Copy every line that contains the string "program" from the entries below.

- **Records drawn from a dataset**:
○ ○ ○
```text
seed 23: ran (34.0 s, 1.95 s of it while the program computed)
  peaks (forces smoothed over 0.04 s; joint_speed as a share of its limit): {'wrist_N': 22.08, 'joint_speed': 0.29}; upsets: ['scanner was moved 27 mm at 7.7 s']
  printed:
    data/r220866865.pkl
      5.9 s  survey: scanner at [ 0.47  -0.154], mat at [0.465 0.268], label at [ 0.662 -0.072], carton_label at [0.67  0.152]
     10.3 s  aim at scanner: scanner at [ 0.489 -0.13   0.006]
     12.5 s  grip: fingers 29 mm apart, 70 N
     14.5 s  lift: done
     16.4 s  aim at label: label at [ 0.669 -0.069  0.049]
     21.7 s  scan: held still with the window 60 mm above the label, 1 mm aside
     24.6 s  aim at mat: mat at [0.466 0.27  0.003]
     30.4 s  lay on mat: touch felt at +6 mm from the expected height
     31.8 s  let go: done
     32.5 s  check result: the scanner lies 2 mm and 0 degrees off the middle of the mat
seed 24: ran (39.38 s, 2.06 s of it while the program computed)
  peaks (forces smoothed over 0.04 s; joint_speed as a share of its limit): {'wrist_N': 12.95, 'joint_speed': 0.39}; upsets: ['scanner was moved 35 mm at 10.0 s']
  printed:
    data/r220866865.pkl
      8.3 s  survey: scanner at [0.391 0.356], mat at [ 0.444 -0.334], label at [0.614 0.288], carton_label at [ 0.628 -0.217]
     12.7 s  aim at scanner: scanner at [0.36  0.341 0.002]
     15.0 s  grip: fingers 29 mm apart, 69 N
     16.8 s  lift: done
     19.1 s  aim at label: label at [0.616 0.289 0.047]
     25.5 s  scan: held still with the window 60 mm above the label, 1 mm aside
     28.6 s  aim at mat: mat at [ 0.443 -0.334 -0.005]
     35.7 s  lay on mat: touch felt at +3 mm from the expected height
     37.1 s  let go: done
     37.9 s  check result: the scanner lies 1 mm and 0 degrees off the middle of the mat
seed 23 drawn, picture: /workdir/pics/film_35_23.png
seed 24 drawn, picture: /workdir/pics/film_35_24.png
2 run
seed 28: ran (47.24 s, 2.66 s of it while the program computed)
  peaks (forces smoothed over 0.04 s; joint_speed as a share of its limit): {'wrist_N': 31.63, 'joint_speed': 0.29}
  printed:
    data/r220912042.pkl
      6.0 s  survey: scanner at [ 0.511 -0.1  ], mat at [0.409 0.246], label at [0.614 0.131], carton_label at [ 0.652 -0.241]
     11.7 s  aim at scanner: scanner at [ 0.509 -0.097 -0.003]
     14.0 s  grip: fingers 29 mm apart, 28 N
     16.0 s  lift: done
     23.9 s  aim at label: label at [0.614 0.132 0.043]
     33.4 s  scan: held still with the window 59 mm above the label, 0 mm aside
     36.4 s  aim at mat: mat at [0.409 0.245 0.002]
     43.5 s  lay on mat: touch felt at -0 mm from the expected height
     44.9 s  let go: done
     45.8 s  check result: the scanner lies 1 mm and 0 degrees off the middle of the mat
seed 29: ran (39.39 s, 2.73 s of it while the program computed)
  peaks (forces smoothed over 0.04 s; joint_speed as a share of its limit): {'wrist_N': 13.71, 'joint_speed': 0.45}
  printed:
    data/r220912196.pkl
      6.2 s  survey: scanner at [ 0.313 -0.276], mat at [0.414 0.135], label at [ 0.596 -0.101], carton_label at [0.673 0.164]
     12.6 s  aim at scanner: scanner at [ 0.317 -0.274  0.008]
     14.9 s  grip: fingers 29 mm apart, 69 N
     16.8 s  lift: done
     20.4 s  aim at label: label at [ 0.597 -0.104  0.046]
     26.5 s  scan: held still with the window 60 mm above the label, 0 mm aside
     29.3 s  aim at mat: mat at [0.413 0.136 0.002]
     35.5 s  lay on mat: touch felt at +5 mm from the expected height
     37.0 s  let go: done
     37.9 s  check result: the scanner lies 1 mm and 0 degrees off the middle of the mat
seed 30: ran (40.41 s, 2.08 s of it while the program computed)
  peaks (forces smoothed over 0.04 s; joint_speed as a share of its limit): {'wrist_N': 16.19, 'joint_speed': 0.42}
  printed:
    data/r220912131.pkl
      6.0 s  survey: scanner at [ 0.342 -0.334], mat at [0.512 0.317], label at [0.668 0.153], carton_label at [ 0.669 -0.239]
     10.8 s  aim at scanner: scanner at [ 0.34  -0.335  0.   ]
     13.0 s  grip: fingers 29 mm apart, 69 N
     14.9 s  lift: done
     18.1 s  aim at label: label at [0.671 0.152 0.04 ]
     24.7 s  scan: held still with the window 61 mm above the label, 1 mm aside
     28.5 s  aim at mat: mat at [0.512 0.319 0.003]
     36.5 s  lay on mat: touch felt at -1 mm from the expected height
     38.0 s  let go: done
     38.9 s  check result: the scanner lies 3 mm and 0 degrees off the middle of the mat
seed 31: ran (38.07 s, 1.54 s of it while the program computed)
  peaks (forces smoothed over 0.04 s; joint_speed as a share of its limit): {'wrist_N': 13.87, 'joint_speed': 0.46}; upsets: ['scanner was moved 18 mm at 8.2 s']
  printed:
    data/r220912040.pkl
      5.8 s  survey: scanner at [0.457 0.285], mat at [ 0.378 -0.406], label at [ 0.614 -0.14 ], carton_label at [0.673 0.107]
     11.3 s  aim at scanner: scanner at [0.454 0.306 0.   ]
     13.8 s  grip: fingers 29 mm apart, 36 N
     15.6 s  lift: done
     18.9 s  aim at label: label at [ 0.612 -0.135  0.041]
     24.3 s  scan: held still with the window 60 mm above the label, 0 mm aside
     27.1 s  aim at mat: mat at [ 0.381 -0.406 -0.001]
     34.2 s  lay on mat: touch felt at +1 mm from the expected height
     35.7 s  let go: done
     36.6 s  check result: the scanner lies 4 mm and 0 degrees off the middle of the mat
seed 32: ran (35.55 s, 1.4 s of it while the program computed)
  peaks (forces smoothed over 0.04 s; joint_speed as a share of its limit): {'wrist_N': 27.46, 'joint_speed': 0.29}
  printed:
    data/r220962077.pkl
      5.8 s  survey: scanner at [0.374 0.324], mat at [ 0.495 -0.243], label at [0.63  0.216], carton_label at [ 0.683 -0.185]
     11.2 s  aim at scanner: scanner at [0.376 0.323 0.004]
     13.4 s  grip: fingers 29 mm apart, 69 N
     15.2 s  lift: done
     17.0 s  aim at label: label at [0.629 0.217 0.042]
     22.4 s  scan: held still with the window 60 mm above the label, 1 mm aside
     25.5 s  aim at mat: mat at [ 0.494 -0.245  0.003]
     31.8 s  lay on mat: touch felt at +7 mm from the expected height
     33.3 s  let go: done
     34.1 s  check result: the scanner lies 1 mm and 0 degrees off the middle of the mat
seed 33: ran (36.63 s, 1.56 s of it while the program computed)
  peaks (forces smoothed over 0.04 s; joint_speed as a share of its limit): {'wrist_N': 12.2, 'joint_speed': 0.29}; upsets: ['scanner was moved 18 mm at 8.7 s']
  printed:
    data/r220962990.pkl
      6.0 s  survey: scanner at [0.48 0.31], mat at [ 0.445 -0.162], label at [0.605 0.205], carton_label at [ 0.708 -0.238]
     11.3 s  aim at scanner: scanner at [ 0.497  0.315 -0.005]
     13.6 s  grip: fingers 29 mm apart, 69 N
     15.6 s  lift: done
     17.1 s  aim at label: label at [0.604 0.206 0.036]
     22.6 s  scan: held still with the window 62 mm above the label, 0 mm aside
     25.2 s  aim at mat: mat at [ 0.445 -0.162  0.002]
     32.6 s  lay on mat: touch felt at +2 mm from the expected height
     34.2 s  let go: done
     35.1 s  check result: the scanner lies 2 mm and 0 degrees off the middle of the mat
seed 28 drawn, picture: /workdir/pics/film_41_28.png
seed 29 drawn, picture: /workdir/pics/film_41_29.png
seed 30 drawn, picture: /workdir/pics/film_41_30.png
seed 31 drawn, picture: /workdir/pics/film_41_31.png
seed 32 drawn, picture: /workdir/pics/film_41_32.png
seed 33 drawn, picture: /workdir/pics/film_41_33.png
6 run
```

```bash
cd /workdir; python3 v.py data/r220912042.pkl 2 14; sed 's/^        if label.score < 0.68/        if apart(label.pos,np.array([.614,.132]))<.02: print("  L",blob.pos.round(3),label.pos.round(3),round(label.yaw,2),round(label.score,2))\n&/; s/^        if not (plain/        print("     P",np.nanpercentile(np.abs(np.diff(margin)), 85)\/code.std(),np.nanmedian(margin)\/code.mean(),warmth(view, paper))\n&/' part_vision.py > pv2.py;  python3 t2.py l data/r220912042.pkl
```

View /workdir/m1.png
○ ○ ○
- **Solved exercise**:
seed 23: ran (34.0 s, 1.95 s of it while the program computed)
seed 24: ran (39.38 s, 2.06 s of it while the program computed)
seed 28: ran (47.24 s, 2.66 s of it while the program computed)
seed 29: ran (39.39 s, 2.73 s of it while the program computed)
seed 30: ran (40.41 s, 2.08 s of it while the program computed)
seed 31: ran (38.07 s, 1.54 s of it while the program computed)
seed 32: ran (35.55 s, 1.4 s of it while the program computed)
seed 33: ran (36.63 s, 1.56 s of it while the program computed)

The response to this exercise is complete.